Portrait of Lieutenant Robert E. Lee, 1838, by William E. West


Following a stint in Baltimore Harbor he became superintendent of the military academy in 1852. When the mounted arm was expanded in 1855, Lee accepted the lieutenant colonelcy of the 2nd Cavalry in order to escape from the painfully slow promotion in the engineers. Ordered to western Texas, he served with his regiment until the 1857 death of his father-in-law forced him to ask for a series of leaves to settle the estate.

In 1859 he was called upon to lead a force of marines, to join with the militia on the scene, to put an end to John Brown's Harper's Ferry Raid. Thereafter he served again in Texas until summoned to Washington in 1861 by Winfield Scott who tried to retain Lee in the U. S. service. But the Virginian rejected the command of the Union's field forces on the day after Virginia seceded. He then accepted an invitation to visit Governor John Letcher in Virginia. His resignation as colonel, 1st Cavalry-to which he had recently been promoted-was accepted on April 25, 1861.


Robert E. Lee as a captain in the Corps of Engineers


His Southern assignments included:

  • Major General, Virginia's land and naval forces
    (April 23, 1861);
      commanding Virginia forces
      (April 23 July 1861);
  • Brigadier General, CSA
    (May 14, 1861);
  • General, CSA
    (from June 14, 1861);
    • commanding Department of Northwestern Virginia
      (late July-October 1861);
    • commanding Department of South Carolina, Georgia and Florida
      (November 8, 186 1-March 3, 1862);
    • commanding Army of Northern Virginia
      (June 1, 1862-April 9, 1865)

In charge of Virginia's fledgling military might, he was mainly involved in organizational matters. As a Confederate brigadier general, and later full general, he was in charge of supervising all Southern forces in Virginia. In the first summer of the war he was given his first field command in western Virginia. His Cheat Mountain Campaign was a disappointing fizzle largely due to the failings of his superiors. His entire tenure in the region was unpleasant, dealing with the bickering of his subordinates-William W. Loring, John B. Floyd, and Henry A. Wise. After this he became known throughout the South as "Granny Lee. " His debut in field command had not been promising, but Jefferson Davis appointed him to command along the Southern Coast.

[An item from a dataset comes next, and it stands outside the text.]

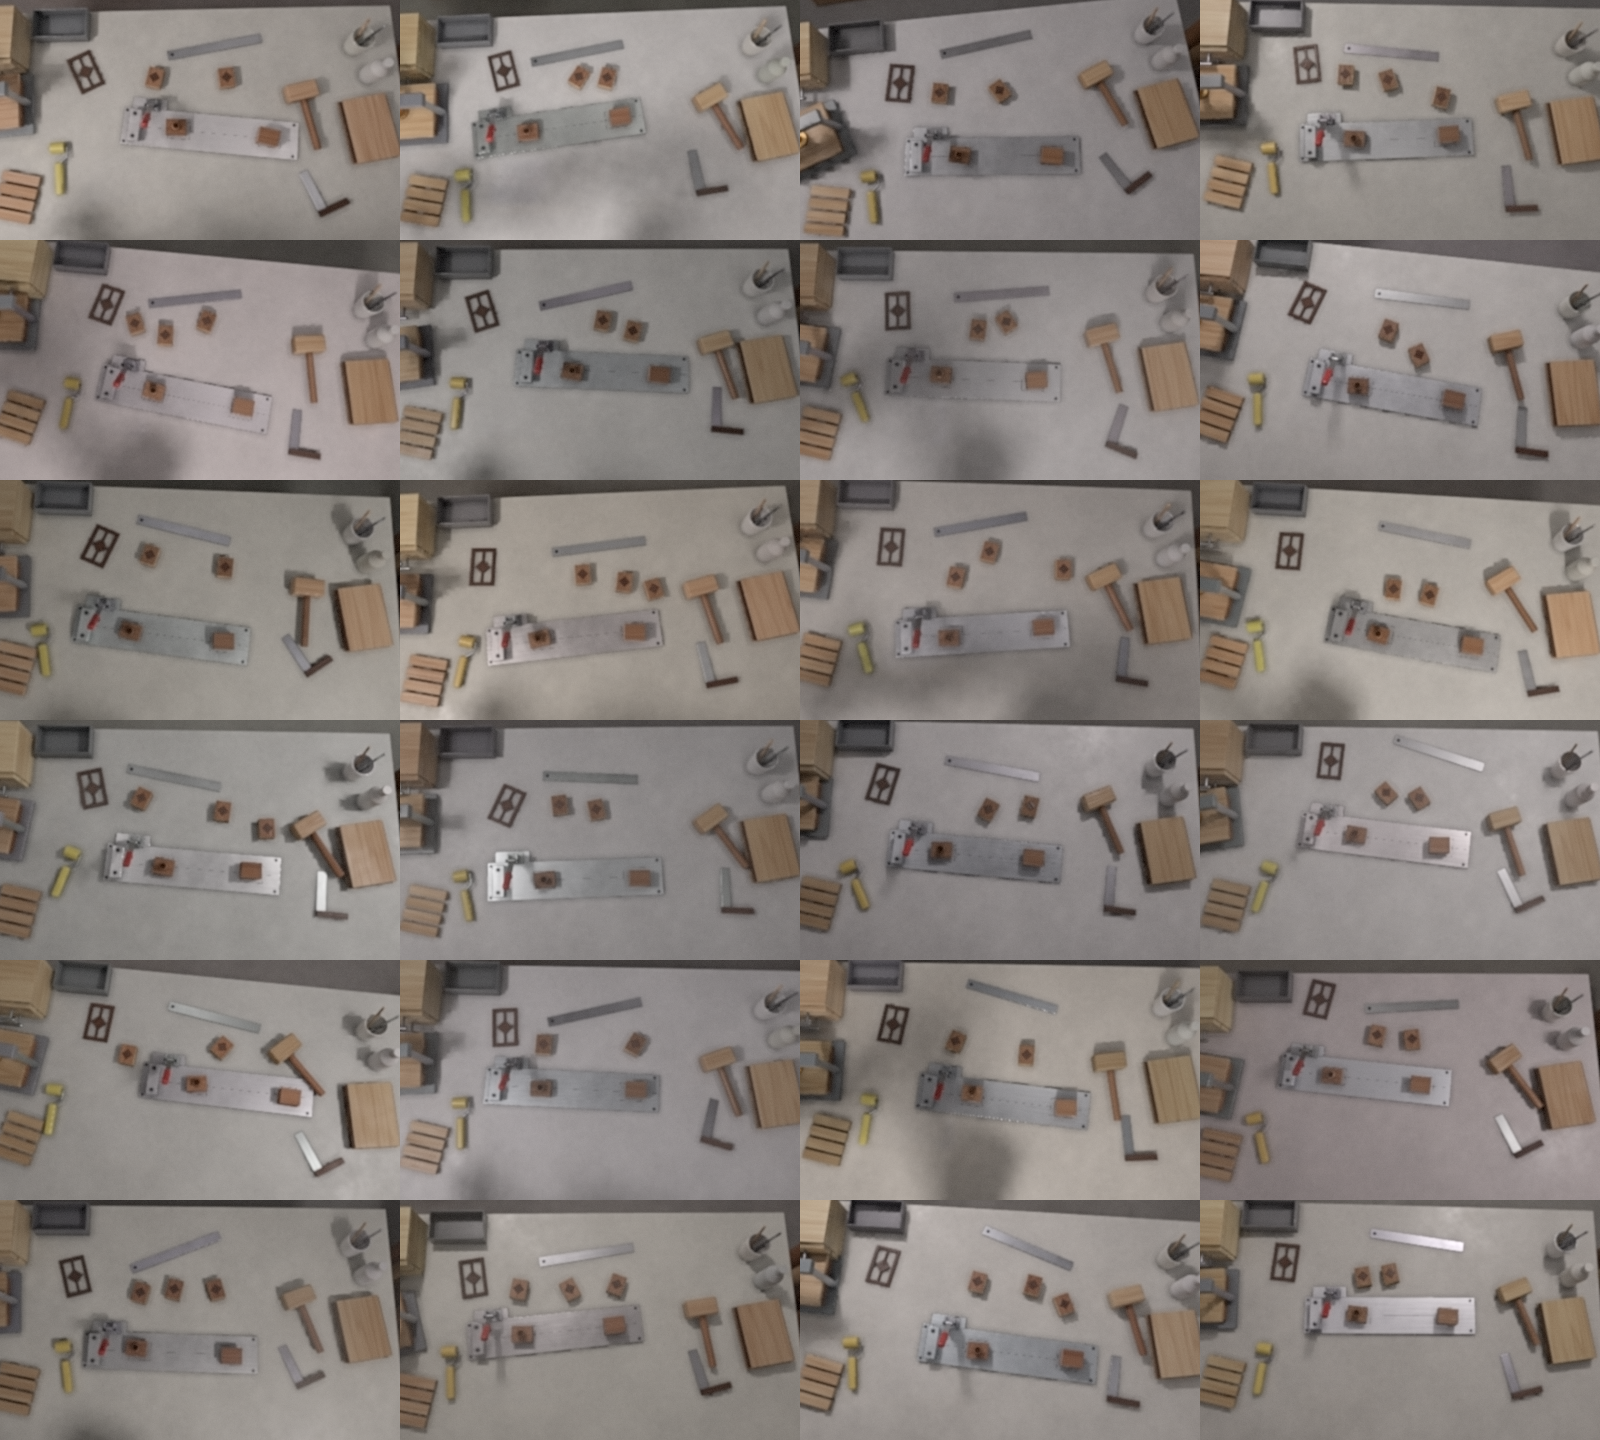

Early in 1862 he was recalled to Richmond and made an advisor to the president. From this position he had some influence over military operations, especially those of Stonewall Jackson in the Shenandoah Valley. When Joseph E. Johnston launched his attack at Seven Pines, Davis and Lee were taken by surprise and rode out to the field. In the confusion of the fight Johnston was badly wounded, and that night Davis instructed Lee to take command of what he renamed the Army of Northern Virginia. He fought the second day of the battle but the initiative had already been lost the previous day. Later in the month, in a daring move, he left a small force in front of Richmond and crossed the Chickahominy to strike the one Union corps north of the river. In what was to be called the Seven Days Battles the individual fights-Beaver Dam Creek, Gaines' Mill, Savage Station, Glendale, White Oak Swamp, and Malvern Hill-were all tactical defeats for the Confederates. But Lee had achieved the strategic goal of removing McClellan's army from the very gates of Richmond.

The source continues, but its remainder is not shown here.